I do, however, know this: They will not be killed by gunfire in their school.

So are they safer in France? Probably not. But are they safer from guns? No doubt about it. 

The loss of young life in Connecticut is beyond rational comprehension. Unlike loved ones in the U.S., I have the luxury of shielding myself and my children from much of this crushing news. I simply cannot bear it and the reasons are obvious. It brings to the fore all that we fear most: That out of the blue, through no fault of our own, something evil and horrendous will take from us that which we treasure above all else. That this should happen to ones so young is the realization of our darkest imaginings. That they should be harmed in their havens of learning, growth, social connection and joy is truly inconceivable. A realm of innocence has become a place of fear, for parents as well as children.

It is just so wrong.

Consider this: Great Britain had exactly 42 gun-related deaths in 2008. The U.S.? 30,364. Britain has some of the toughest gun-control laws in the world. In fact, most police personnel in the U.K. do not even carry firearms.

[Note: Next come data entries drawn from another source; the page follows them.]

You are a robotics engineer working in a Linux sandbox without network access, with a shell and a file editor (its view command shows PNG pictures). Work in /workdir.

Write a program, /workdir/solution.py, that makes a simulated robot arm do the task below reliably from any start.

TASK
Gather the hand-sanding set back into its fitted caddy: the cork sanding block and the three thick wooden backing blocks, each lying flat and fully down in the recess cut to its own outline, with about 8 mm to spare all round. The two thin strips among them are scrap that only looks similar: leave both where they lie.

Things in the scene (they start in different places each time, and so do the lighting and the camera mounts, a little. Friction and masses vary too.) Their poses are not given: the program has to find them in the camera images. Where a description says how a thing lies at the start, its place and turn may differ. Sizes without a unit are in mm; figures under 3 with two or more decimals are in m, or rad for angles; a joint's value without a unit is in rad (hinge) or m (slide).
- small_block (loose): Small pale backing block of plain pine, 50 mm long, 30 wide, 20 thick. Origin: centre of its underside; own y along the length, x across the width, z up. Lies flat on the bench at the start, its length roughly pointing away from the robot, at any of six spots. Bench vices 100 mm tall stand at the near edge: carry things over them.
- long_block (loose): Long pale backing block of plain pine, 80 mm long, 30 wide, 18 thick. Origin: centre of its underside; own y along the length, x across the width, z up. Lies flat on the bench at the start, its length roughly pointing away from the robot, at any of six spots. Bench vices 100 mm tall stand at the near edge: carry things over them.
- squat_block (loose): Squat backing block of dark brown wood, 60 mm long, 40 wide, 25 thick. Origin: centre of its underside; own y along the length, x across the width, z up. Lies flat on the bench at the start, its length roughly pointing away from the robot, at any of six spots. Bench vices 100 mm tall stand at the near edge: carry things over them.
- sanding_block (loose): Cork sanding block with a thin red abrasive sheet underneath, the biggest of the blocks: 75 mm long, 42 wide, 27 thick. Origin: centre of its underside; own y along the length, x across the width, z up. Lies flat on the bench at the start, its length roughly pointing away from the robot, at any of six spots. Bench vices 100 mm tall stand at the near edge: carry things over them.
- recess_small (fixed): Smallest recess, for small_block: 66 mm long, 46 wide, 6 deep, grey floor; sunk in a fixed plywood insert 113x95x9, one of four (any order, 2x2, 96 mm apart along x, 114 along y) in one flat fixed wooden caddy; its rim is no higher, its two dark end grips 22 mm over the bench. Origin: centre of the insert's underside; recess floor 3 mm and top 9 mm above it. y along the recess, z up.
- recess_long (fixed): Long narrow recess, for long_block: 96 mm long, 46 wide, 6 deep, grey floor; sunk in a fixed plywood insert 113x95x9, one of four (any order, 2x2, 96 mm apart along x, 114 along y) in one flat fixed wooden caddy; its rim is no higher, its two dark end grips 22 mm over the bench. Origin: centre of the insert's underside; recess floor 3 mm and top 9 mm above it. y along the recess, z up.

Would stricter gun laws have prevented this tragedy? In all likelihood, yes. Of course, this can be debated, foolishly and incomprehensibly. But how bad does a tragedy have to be before we tighten the laws and find out?

As the web fills with guidance ("How to Talk to Your Children About ...") and schools fortify security, re-examine emergency plans and reassure nervous parents, I feel grateful to be so many miles away from it all. I'm not going to have "that talk" with my kids. I'm not going to explain to them that a deranged man did something terrifying at a school, something that -- mercifully, for now -- is far beyond what their young, innocent minds can fathom. For this, I am lucky.

I know my friends at home are fearful today as they send their babies off to school. What will they hear on the playground? Will they be afraid? Will they still want to go to school? Most of all, will they all be safe? God, I hope so. I really, truly hope so.